October 2007

Violin lesson: Soups and slides

October 29, 2007 14:16

“Stop, stop! It is much too salty!”

How can music be salty? We know that soup can be ruined with too much salt. Too much of anything is not a good thing: Too much heat makes a burnt toast, too much dressing makes a revolting salad, too much cleanliness makes a weak immune system—you get the point. But how can music be salty or sweet? That was my question when my violin teacher told me that x passage was “much too salty”.

His response?
"Did you ever make soup?" Not waiting for me to answer his question, my teacher continued to explain in detail three things: What makes good soup, what makes average soup, and what makes the soup that clogs up throats.

"Violin playing," he said, "is very similar to soups. You play all the notes—that is an average soup. You can pick up any ol’ cookbook, follow the recipe, and you have soup. Perhaps the soup is a bit bland or off-tasting, but it is nevertheless recognizable as soup.

“Now to make that average bowl into a masterpiece, you have to add the perfect blend of seasonings for flavor. You add the pepper, the herbs, the salt. Maybe you add some potatoes. Finally, you have to add a little something-something that makes the soup unique, so that it isn’t like every other bowl of potato soup I taste. Understand?”

“So what makes up the soup that clogs up throats?” I asked.

“Oh,” he said chuckling, “that happens when you add too many potatoes and the soup comes out thick like pudding.”


When we finally stopped talking about cooking, we got into adressing the slides aka salt.


I had been doing quite a large slide in this measure of Reinhold Glière's Romance. My teacher suggested that I do something smaller. He demonstrated his own way of playing it, and I realized that he was doing some sort of portamento that I couldn't quite place my finger on. How the heck was he making the sound?

I asked him, and found his explaination quite interesting.
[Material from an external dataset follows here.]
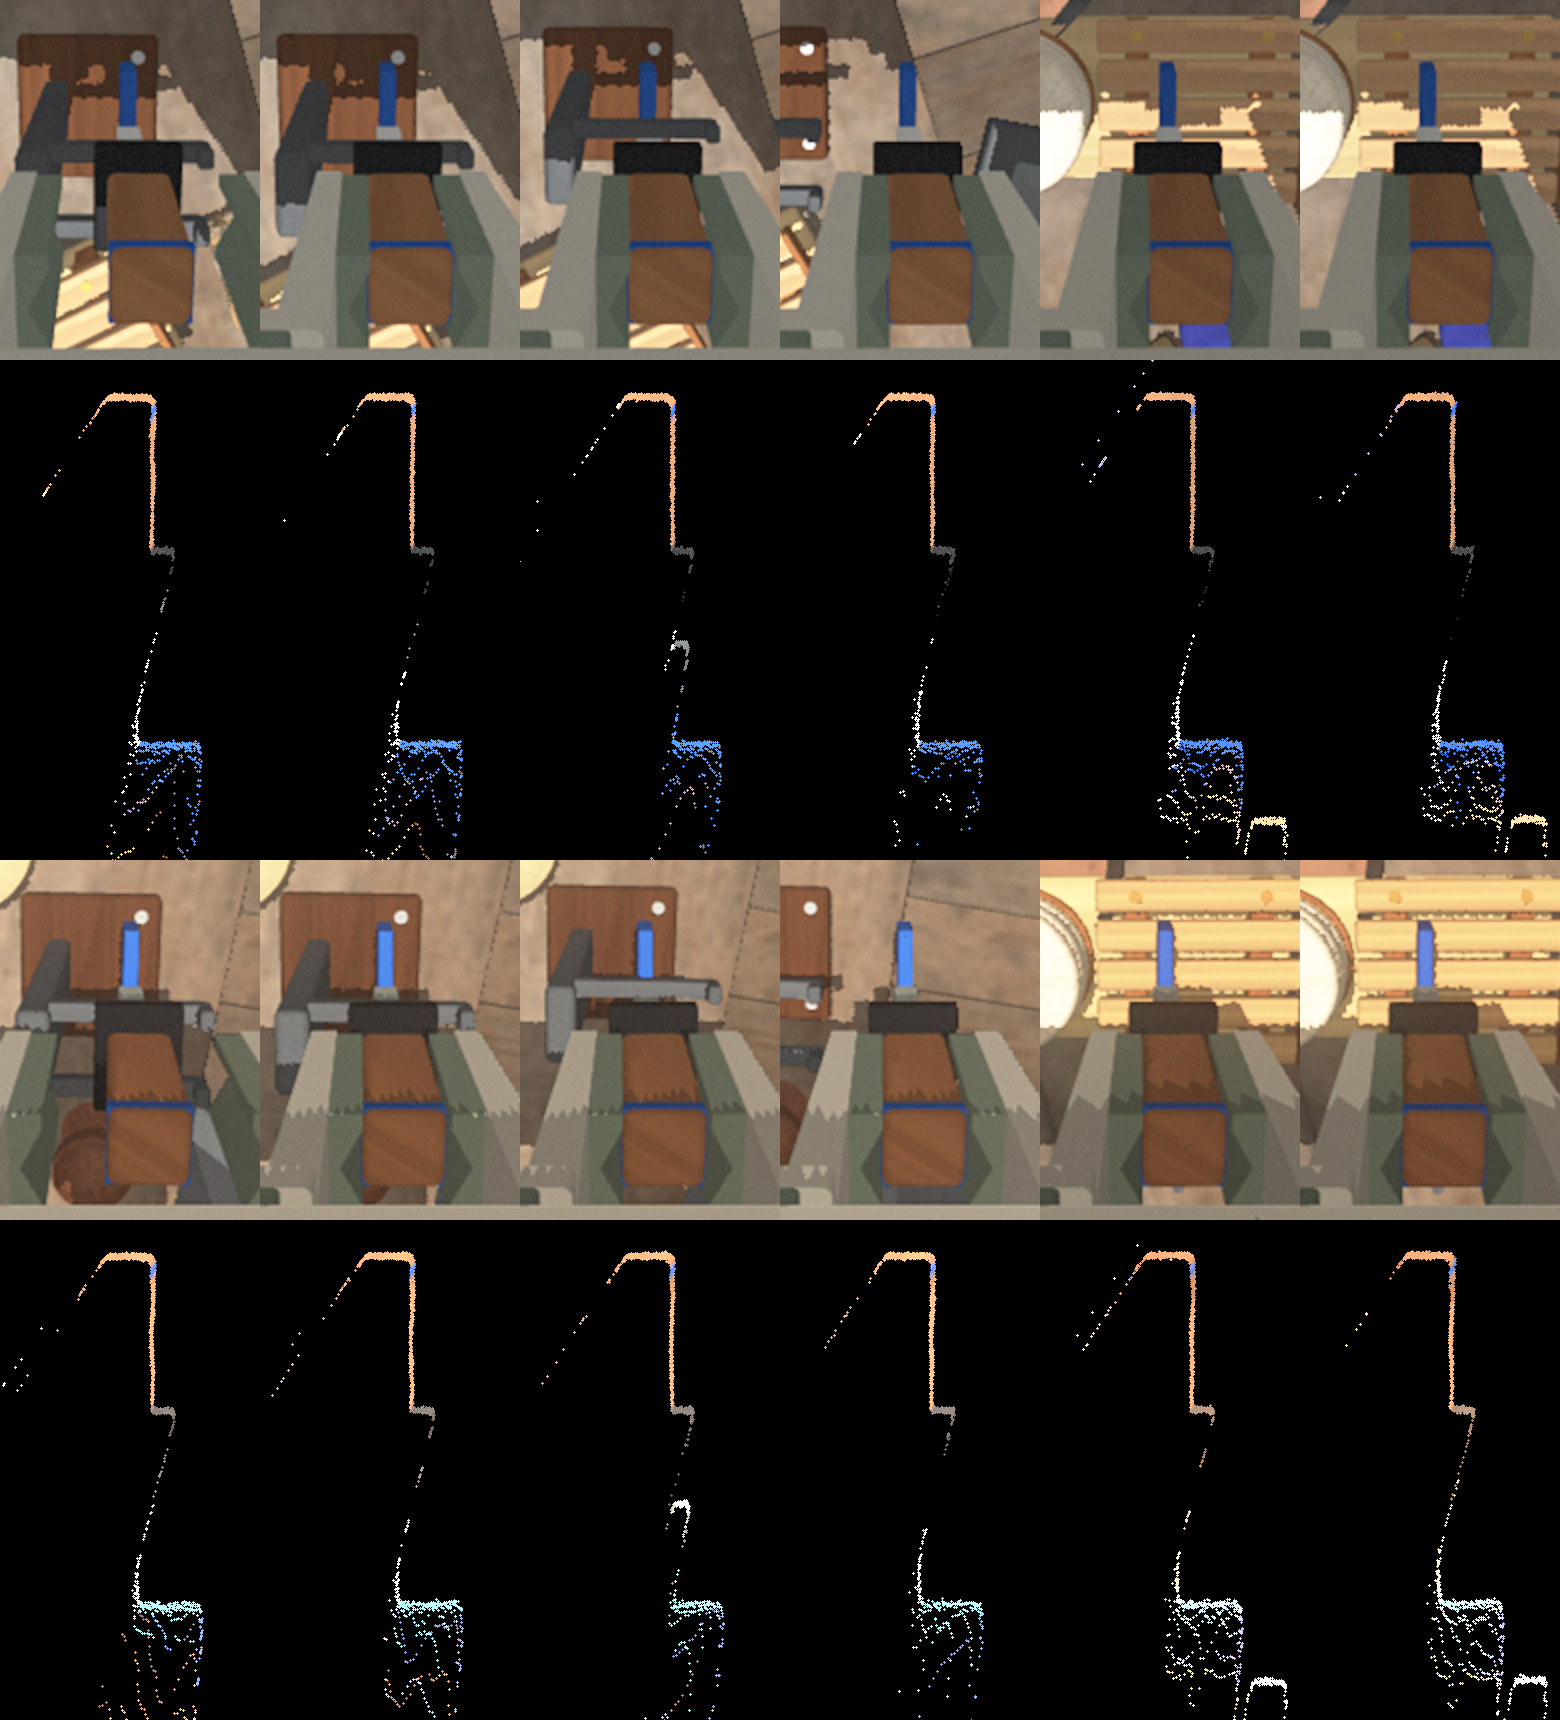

He would play the G and the F#, and then just as he was going to play the C#, he would make his F# a hair flat. Then he would play the C# a hair flat for a split second before switching to the normal C#. All this was done completely naturally and I didn't realize exactly what my teacher was doing until played the same passage super slow after explaining it to me. After that, when I knew what I was listening for, I could hear the slight change in pitch before and after the shift. It was quite freaky, for lack of a better word. I'm interested in any thoughts about the topic.